Naharnet

COVID-19 Kills Former Lebanese Militant Anis Naccache

Anis Naccache, a former pro-Palestinian militant who participated in the 1975 kidnapping of oil ministers in Vienna, died Monday after battling COVID-19, a Palestinian official and Lebanese media said. He was 69.

Naccache, a Lebanese citizen, participated in attacks around the world but spent much of the past two decades running a Beirut-based think tank and frequently appeared on TV shows as an analyst on Middle Eastern affairs.

A staunch supporter of the Palestinian cause, and in the past few decades the so-called Iran-led axis of resistance, Naccache last tweeted on Feb. 5 about the crisis over the formation of a new Cabinet in Lebanon.

Syria-based Palestinian official Khaled Abdul-Majid and Lebanese media outlets said Naccache died in a private hospital in the Syrian capital Damascus, where he had been undergoing treatment for days.

Hailing him as a "thinker and freedom fighter," Syria's official news agency SANA said he was "admitted into intensive care two days ago... because his health deteriorated as a result of Covid-19."

Authorities will repatriate his remains for burial in Lebanon, said the pro-Damascus Al-Mayadeen television channel.

In recent years, Naccache, a vocal supporter of Syrian President Bashar al-Assad, regularly appeared as a commentator on pro-Iranian media platforms such as Al-Mayadeen and Hizbullah's Al-Manar.

He also "played until the mid-1990s an important coordination role between the leadership of the Palestinian resistance and that of the Islamic revolution in Iran," SANA said.

Born in June 1951, Naccache joined late Palestinian leader Yasser Arafat's Fatah group in the early 1970s and also worked closely with the Popular Front for the Liberation of Palestine.

Among those Naccache recruited while with Fatah was Imad Mughniyeh, who later rose to become Hizbullah's top operative and the suspected mastermind of dramatic attacks on the U.S. Embassy and U.S. Marine barracks that killed hundreds of Americans in Lebanon in the 1980s.
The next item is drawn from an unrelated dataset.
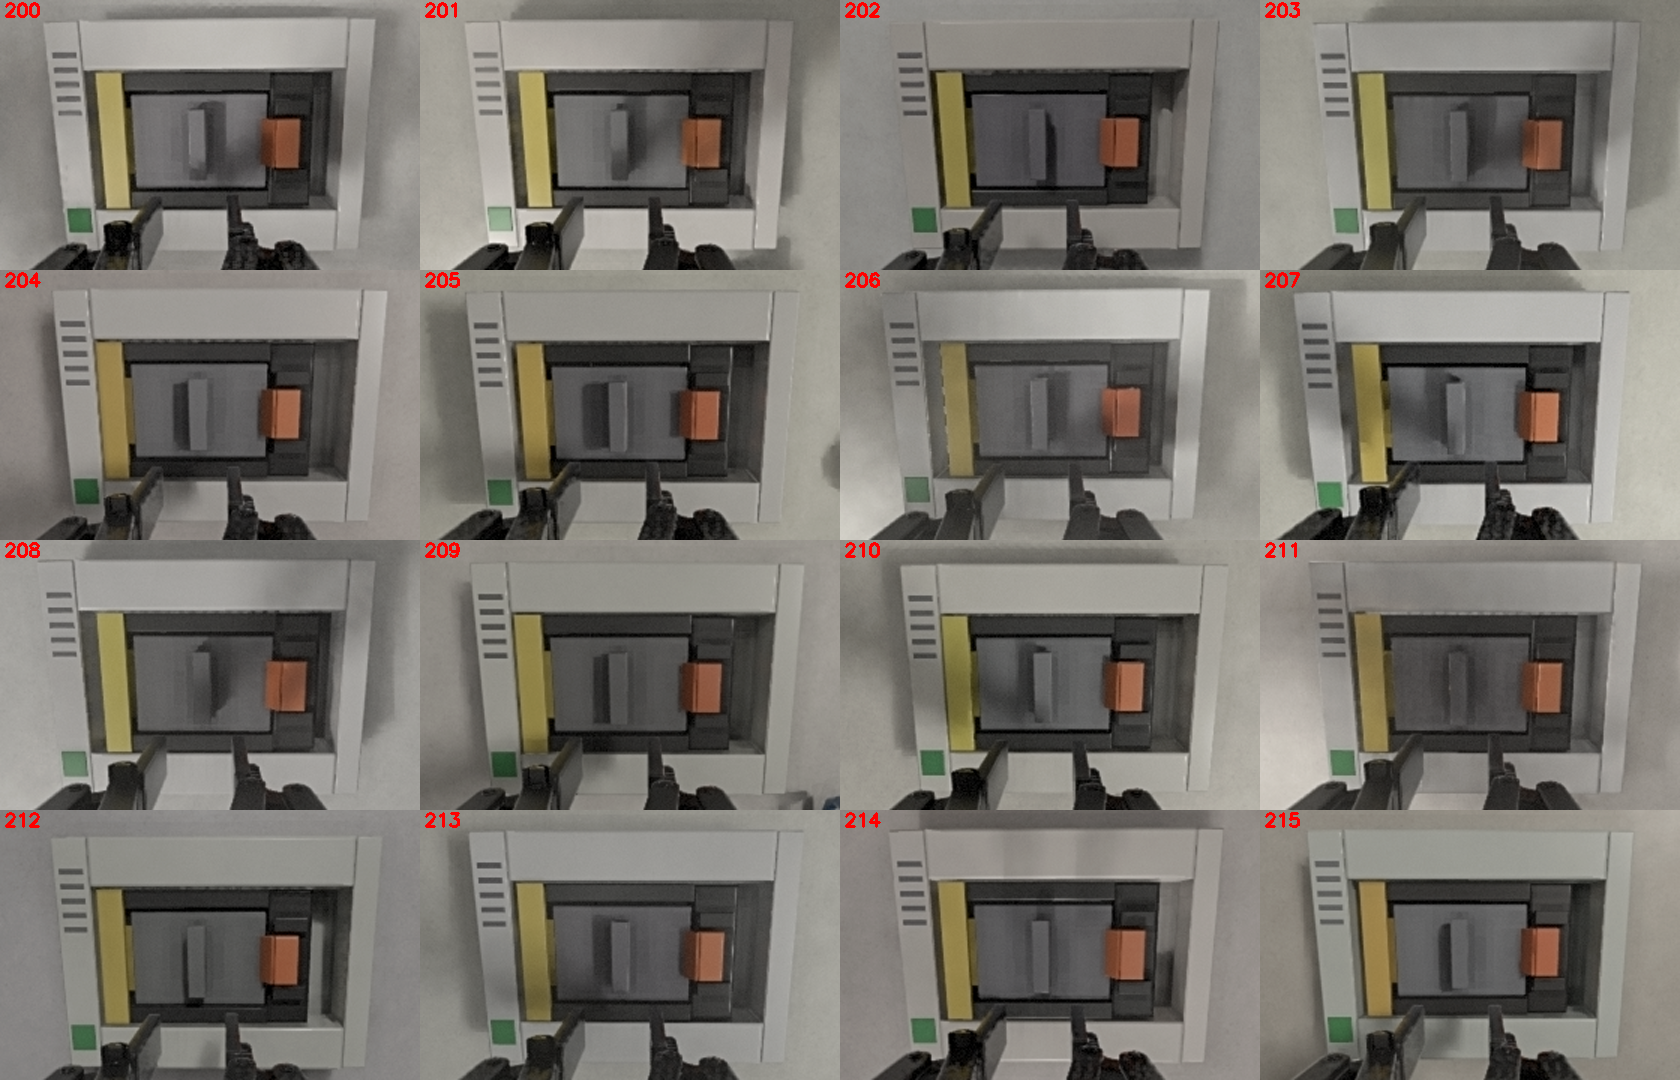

Mughniyeh was assassinated in Damascus in 2008 by a bomb planted in his vehicle in an attack blamed on Israel.

"Imad's friend is gone. May his clean soul be blessed by a thousand mercies," tweeted Mughniyeh's sister, Zeinab.
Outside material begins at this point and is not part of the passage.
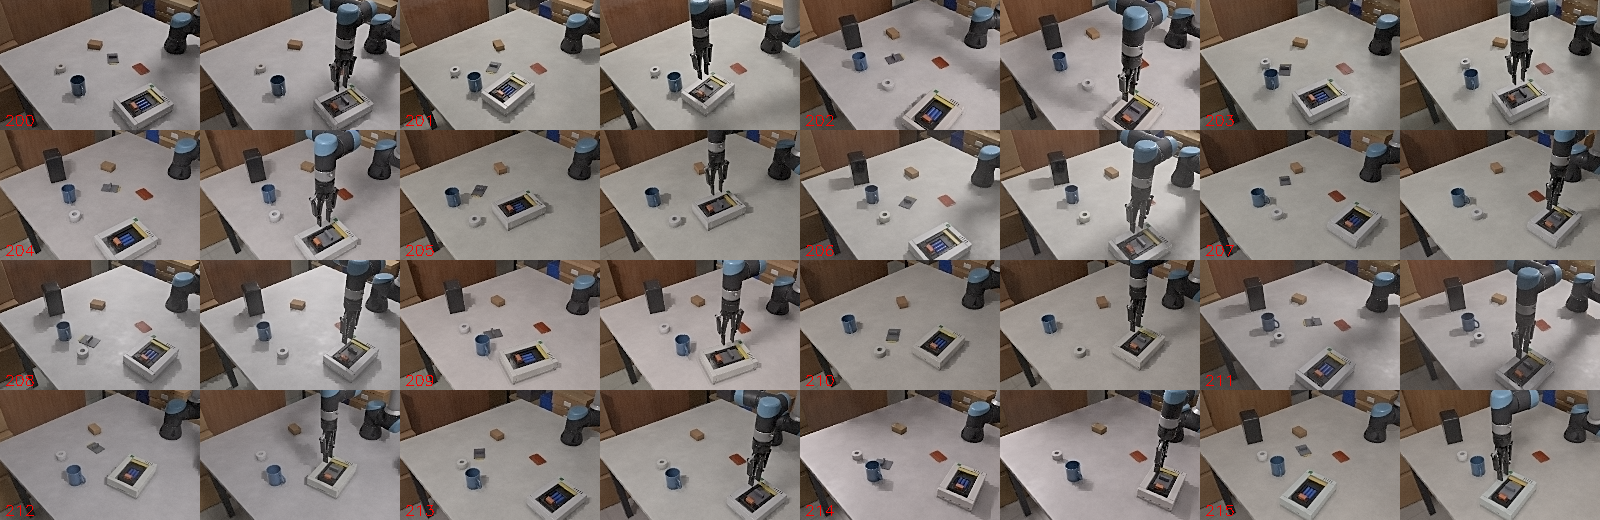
In the early 1970s, Naccache became a friend and associate of Venezuelan-born Ilich Ramirez Sanchez, a former political radical known as Carlos the Jackal. In one of his most dramatic operations as a militant, Carlos led an attack on a meeting of the Organization of the Petroleum Exporting Countries in Vienna in December 1975. More than 60 people, including 11 OPEC ministers, were taken hostage and three people were killed. Naccache took part in the operation.

Years later, Naccache and four other men were convicted in the July 1980 attack in France on Shahpour Bakhtiar, Iran's prime minister before the 1979 Islamic Revolution. Bakhtiar escaped injury but a policeman and a bystander were killed.

Naccache was jailed in France for leading the attempted assassination.

In 1990, France pardoned Naccache and his four accomplices were expelled to Tehran. His release had been demanded by Iran-backed militants who set off deadly bombs around Paris in 1986.